Project at big data analysis for real-world applications at FERI, 2nd and 3rd year, CS. The project theme was traffic. The android application takes the camera feed and sends that image to API for road signs recognition. The android app also uses GPS to track location, monitors mean and max speed, and detects vibration to determine road quality. API stores all essential info in the database. The website displays stored data and other statistical info to the user.


The project consists of 5 main components: database, API, website, android application and AR app as shown in the following image and table:
Project components

Project section Technologies used
Server Docker, bash
Database MongoDB
API Flask
Android app Java
Computer vision OpenCV, TensorFlow, Keras
Website HTML5, Bootstrap, React
Documents LaTeX
STM32 Discovery C, Python
Algorithm Python
Parallel Python
AR app Unity, Blender

Server

Docker Shell Script Nginx Linux Heroku GNU Bash Markdown Git Manjaro

For website and API hosting, we choose Heroku. Both applications are running inside docker containers, and by doing that, we achieve effortless transfer to another hosting provider in case of necessity. By using Heroku, all apps automatically get support for HTTPS protocol. For the web server, we choose Nginx.

Contributor:

David Slatinek Github avatar
David Slatinek

Database

MongoDB diagrams.net MongoDB Atlas

For the database, we choose the NoSQL database type, specifically MongoDB. The database is being hosted by MongoDB Atlas. In the database, we store information about the user, his drives, the locations of these drives, and information about traffic signs.

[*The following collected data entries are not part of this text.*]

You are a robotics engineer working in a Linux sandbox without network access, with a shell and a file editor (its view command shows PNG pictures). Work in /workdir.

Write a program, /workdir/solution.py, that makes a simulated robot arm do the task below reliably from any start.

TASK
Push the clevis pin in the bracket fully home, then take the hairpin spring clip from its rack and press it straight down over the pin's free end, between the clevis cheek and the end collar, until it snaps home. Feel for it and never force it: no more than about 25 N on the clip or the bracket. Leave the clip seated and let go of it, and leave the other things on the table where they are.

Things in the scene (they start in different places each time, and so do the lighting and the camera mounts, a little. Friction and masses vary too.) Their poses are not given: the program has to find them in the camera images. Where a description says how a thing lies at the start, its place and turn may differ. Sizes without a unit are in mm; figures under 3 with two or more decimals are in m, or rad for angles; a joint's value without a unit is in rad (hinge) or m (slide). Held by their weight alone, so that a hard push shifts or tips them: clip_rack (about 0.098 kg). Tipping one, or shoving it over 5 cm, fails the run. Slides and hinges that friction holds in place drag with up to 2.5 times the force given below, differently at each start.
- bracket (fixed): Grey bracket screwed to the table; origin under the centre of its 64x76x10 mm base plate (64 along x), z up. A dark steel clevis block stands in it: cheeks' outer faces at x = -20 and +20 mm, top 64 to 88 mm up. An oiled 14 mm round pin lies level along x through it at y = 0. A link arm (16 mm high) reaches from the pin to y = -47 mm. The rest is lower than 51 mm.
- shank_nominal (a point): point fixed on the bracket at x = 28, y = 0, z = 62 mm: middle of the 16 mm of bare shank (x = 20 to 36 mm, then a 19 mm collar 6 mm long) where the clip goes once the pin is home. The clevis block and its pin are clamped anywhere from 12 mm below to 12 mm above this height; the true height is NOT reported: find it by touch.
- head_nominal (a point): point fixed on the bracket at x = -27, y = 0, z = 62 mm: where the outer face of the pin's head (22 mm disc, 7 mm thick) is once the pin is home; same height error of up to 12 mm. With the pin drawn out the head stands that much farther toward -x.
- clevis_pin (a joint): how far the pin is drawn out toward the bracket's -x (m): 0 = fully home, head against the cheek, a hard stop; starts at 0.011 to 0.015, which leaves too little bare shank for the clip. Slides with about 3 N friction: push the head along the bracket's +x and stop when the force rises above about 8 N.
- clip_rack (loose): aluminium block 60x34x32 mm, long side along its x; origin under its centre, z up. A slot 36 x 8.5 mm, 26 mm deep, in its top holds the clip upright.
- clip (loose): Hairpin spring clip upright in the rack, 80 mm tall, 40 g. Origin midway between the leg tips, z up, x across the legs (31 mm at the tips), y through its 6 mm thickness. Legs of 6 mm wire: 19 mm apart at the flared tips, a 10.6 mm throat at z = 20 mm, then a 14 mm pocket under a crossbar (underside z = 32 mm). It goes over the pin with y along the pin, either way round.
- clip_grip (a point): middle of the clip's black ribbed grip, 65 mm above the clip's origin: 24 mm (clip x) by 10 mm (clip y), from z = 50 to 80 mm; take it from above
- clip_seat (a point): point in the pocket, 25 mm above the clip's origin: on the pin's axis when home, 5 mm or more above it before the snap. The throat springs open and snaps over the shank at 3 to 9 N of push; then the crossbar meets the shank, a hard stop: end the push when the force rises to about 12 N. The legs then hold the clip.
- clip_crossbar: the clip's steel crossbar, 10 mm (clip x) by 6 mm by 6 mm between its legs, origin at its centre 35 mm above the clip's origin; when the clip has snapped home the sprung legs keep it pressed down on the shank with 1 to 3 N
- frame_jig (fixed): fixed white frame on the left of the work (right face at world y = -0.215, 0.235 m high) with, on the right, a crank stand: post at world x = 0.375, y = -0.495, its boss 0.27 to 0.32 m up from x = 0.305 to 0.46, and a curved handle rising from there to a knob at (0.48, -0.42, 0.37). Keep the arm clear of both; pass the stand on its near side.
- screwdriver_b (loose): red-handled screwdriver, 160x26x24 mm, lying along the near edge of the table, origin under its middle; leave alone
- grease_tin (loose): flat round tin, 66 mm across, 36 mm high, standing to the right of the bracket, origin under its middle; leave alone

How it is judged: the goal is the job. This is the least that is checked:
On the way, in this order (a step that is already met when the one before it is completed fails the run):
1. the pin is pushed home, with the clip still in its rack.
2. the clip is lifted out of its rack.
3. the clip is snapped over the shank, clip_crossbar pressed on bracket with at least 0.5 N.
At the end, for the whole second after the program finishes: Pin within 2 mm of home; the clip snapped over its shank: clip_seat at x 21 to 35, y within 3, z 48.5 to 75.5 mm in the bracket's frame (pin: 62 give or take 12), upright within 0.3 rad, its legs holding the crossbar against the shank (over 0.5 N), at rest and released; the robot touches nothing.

Collections can be seen from the following image:

Collections

Contributor:

David Slatinek Github avatar
David Slatinek

API

Python Flask Postman JSON

The API serves as an intermediate link between the clients and the database. It limits unauthorized access to the database and makes the development of front-end applications simpler, as the developers working on it are not involved in retrieving data from the database, but instead retrieve it in a specific format and then use it in further development.

The API was made with python framework flask, follows the REST architectural style, and returns data in JSON format. On the security aspect, the system contains the following security mechanisms:

  1. API key.
  2. HTTPS protocol.

One of the methods:

@app.route('/api/user/<user_id>', methods=['GET'])
def app_get_user(user_id):
    if request.headers.get('X-API-Key') != app.config['API_KEY']:
        return create_response("error", "api key not given or invalid", 401)
    return get_user(user_id)

The API supports all CRUD operations and can also identify traffic signs from a picture.

Contributor:

David Slatinek Github avatar
David Slatinek

Android app

Android Java OpenStreetMap

Android app was made with Java. The main app functionality is an image and data capture from sensors and sending them to the server. The app uses GPS to track location and detects vibration to determine road quality. In addition to that, the app also monitors mean and max speed.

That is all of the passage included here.